Самый-самый давний разговор о футболе, услышанный мною, я и не могу воспроизвести – место помню, где услышал, год могу вычислить, вижу наклон тротуара переулка, что впадает сверху в Неглинную улицу, отблеск большого стекла полуподвального этажа, где была наша квартира. И разговор моего соседа с товарищем, разговор непонятный мне, из которого лишь особенность их настроения вынес и зачем-то в себе сохранил. И фамилию, сопровождавшую меня потом всю жизнь: Бобров…
И вслед за тем – дачное лето, и мальчик, не мальчишка, как в московском дворе, а вот именно мальчик, представлявшийся мне, ровеснику, чуть ли не по-взрослому солидным из-за непререкаемой внушительности тона, которым он разговаривает, когда рассказывает нам о футболе…
Фотография сохранилась: мы с ним в нижних, заправленных в трусы, рубашках, босиком кормим утят. И сам он, этот Пашка Павлов, на какого-то утенка похож. А как же вырастал он в глазах моих и памяти, когда вновь ощущал я себя в пространствах его рассказов.
…Он рассказывал, как очевидец, о всех знаменитых матчах прошлого да и этого лета, хотя в город, как я точно знаю, его не возили, а никаких телевизоров в тогдашнем обиходе не существовало.
На чем основывался он в своих рассказах? От кого, что он мог услышать? Не знаю…
Но знаю, что никто так не подогрел мое, обратившееся к футболу, нетронутое воображение настолько сильно, как он.
Другое дело, что и сам футбол открыл мне возможность мощных и разнообразных ассоциаций.
Однако не кто иной, как Пашка Павлов, которого я после того лета никогда больше не видел, преподал мне, как я понимаю теперь, первый и наглядный урок интерпретации. Истолкования вроде бы общеизвестного факта, общедоступного зрелища без всякого сомнения в своем праве на догадку.
Спортивному действу, вернее, спортивному зрелищу предшествуют фантазия и воображение.
Предшествуют, сопутствуют, закрепляют и развивают, сохраняют, укрупняя, в памяти – и обратная связь, конечно же, существует: если бы само зрелище ничего не давало сердцу и уму, чего бы оно стоило тогда?
Вот секрет обратной связи, тайна взаимовлияний, когда то одна сторона активнее напоминает о себе, то другая, в отношениях наших с миром спорта особенно и любопытны. И не мне же одному, правда?
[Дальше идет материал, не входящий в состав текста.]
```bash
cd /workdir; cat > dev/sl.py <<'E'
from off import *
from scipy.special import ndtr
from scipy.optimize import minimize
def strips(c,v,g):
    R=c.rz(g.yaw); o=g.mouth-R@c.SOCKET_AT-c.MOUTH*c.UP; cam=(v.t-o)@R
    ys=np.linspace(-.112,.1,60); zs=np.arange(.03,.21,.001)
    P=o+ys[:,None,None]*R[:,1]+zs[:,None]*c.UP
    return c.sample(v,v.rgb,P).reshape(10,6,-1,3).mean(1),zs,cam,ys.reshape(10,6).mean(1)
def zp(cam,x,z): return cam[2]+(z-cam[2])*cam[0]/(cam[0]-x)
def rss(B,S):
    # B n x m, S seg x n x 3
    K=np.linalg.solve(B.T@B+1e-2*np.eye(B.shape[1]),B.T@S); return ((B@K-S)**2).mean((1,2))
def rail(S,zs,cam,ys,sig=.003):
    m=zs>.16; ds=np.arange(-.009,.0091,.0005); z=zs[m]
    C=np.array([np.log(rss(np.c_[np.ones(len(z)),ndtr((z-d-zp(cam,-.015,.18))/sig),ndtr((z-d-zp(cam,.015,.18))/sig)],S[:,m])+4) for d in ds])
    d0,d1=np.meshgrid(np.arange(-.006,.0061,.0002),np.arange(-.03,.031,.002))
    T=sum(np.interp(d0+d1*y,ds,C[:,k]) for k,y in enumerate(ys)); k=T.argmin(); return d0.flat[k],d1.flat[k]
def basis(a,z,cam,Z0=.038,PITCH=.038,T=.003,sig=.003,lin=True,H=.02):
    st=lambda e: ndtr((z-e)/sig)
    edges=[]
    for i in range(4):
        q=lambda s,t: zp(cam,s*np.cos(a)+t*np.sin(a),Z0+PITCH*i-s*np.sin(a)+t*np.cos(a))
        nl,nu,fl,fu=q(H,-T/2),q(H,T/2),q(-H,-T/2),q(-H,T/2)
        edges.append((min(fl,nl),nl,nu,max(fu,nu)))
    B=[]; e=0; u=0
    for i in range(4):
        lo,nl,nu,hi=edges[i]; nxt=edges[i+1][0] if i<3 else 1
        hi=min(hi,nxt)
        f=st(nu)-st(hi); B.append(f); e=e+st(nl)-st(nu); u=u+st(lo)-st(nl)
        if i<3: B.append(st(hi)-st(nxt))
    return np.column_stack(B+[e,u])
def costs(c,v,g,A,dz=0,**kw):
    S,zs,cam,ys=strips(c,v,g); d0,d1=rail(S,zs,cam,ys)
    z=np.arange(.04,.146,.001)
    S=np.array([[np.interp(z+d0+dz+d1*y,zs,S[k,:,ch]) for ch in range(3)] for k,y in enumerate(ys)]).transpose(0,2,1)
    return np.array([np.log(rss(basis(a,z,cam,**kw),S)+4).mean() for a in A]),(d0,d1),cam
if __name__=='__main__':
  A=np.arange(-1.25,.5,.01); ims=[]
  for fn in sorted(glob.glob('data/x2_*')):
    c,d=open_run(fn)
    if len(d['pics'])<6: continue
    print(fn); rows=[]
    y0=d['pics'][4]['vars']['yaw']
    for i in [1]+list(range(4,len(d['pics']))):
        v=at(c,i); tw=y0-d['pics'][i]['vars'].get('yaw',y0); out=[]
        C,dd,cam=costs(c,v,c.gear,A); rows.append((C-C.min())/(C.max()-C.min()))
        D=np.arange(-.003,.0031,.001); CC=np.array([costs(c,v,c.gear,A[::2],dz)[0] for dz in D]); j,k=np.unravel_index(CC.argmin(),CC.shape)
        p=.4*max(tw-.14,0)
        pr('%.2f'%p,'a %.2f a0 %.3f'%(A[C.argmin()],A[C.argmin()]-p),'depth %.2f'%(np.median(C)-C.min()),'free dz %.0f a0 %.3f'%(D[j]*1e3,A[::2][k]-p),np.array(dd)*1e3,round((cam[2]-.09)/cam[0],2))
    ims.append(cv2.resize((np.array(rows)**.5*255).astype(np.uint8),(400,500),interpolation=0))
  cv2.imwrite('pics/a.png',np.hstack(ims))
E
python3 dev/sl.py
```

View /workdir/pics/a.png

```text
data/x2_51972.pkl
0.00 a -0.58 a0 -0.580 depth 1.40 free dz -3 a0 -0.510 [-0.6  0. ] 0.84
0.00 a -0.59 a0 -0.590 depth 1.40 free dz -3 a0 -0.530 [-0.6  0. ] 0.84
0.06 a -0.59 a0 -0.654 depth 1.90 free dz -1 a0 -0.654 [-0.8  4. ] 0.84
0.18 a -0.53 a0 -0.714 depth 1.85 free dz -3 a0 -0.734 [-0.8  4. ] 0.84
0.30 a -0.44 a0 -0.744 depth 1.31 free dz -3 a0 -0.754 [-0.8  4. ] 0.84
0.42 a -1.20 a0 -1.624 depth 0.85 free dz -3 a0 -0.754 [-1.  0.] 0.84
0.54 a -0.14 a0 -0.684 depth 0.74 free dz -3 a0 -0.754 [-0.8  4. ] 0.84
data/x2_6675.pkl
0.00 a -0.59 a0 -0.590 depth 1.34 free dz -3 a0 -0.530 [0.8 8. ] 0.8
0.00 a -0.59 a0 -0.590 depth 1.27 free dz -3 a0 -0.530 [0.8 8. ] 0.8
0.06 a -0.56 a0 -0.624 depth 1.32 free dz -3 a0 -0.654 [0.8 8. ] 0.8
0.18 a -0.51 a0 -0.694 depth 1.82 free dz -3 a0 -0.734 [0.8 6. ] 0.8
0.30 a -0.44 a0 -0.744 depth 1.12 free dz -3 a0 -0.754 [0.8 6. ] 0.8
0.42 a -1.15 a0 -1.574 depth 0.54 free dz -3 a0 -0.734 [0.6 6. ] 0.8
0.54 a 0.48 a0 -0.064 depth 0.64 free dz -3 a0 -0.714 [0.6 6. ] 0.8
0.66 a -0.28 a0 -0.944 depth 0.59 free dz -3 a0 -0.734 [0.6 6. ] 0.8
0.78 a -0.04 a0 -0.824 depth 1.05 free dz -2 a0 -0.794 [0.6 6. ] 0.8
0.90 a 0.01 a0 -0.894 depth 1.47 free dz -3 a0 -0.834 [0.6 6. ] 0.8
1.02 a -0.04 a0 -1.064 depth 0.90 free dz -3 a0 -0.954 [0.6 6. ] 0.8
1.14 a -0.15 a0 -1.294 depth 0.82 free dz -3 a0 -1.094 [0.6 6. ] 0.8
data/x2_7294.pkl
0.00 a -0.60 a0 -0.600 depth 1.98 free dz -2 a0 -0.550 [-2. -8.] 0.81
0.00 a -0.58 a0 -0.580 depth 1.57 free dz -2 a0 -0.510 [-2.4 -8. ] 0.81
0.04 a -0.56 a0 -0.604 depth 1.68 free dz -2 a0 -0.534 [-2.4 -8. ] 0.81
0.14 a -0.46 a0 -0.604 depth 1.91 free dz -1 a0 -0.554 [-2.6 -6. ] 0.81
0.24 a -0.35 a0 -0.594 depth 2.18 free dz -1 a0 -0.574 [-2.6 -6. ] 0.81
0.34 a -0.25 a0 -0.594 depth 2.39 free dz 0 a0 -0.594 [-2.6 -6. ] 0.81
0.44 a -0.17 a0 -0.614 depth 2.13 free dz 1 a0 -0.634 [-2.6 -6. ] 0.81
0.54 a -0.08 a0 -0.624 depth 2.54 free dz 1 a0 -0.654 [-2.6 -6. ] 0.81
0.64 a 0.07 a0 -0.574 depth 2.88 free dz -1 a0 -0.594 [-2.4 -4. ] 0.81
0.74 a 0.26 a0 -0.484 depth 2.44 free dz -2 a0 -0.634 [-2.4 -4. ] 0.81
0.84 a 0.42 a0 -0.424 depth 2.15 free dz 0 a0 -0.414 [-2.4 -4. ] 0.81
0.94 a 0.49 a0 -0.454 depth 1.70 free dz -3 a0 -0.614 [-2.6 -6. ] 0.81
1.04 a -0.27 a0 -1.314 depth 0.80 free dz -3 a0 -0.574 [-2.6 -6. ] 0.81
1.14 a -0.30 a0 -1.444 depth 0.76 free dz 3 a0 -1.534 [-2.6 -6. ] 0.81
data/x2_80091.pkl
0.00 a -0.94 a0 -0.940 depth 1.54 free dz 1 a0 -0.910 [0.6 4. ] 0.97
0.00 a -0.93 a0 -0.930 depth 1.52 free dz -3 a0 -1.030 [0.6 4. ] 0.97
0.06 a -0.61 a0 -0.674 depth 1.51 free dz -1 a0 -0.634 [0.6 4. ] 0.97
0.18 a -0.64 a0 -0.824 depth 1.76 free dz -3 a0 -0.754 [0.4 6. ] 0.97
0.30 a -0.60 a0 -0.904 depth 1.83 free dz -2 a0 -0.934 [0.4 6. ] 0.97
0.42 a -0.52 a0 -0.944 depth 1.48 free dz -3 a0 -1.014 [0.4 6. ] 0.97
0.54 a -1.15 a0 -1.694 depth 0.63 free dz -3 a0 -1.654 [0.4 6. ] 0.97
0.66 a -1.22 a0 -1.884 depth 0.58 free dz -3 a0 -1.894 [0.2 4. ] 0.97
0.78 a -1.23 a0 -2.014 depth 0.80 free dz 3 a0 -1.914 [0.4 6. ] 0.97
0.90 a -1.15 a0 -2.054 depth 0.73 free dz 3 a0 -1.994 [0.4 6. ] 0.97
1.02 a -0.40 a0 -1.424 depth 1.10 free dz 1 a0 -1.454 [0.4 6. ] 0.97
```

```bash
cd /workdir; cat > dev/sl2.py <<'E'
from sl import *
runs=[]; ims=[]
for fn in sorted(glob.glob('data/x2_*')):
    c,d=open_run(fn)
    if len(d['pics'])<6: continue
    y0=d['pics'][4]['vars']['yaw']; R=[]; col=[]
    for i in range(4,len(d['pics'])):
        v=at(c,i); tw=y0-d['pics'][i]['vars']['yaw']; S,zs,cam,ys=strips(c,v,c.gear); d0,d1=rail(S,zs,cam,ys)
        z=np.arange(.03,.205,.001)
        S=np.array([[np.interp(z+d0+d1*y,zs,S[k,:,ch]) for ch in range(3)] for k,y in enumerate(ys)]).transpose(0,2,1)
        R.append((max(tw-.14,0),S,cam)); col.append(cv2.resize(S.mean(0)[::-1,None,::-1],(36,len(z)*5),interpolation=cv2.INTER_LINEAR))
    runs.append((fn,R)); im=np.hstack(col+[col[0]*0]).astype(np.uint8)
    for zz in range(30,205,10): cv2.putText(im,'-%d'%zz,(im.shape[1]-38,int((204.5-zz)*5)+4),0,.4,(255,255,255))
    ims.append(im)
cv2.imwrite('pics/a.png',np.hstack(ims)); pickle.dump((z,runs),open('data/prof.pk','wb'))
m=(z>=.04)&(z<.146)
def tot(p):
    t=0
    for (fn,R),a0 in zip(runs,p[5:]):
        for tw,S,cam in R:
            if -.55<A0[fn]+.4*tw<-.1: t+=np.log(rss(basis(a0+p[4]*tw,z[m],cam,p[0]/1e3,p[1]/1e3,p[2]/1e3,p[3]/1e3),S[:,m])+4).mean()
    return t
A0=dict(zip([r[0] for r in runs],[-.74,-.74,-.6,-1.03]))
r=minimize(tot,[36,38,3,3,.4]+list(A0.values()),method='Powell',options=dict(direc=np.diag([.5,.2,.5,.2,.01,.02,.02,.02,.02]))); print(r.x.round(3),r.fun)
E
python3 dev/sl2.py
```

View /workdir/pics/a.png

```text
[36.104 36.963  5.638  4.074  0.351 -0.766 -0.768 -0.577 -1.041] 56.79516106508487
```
Не скрываю, меня занимала и по-прежнему занимает публичность футбольного действа – магия контактов, грозовая электризация связи между людьми на поле и на трибунах. Иногда, сознаюсь, больше, чем собственно игра. Правда, последнее произошло с годами – прежде, конечно, игра, результат забирали целиком.
…А на следующее лето я и сам начал свои футбольные фантазии. И слушали, представьте. Даже девчонки говорили: «Ну давай, поври чего-нибудь про футбол, еще поври…»
Врал? Врал, что был на самом деле на самом матче, на стадионе. Но вот врал ли, что видел?
Нет, я не буду уверять в силе своего воображения.
Я не силен в сочинении. Воображение у меня не ахти какое…
Мне необходима реальная подкладка.
Но вот покрой, фасон… Фасон мне хочется свой соблюсти, предложить – это вот все с той детской поры.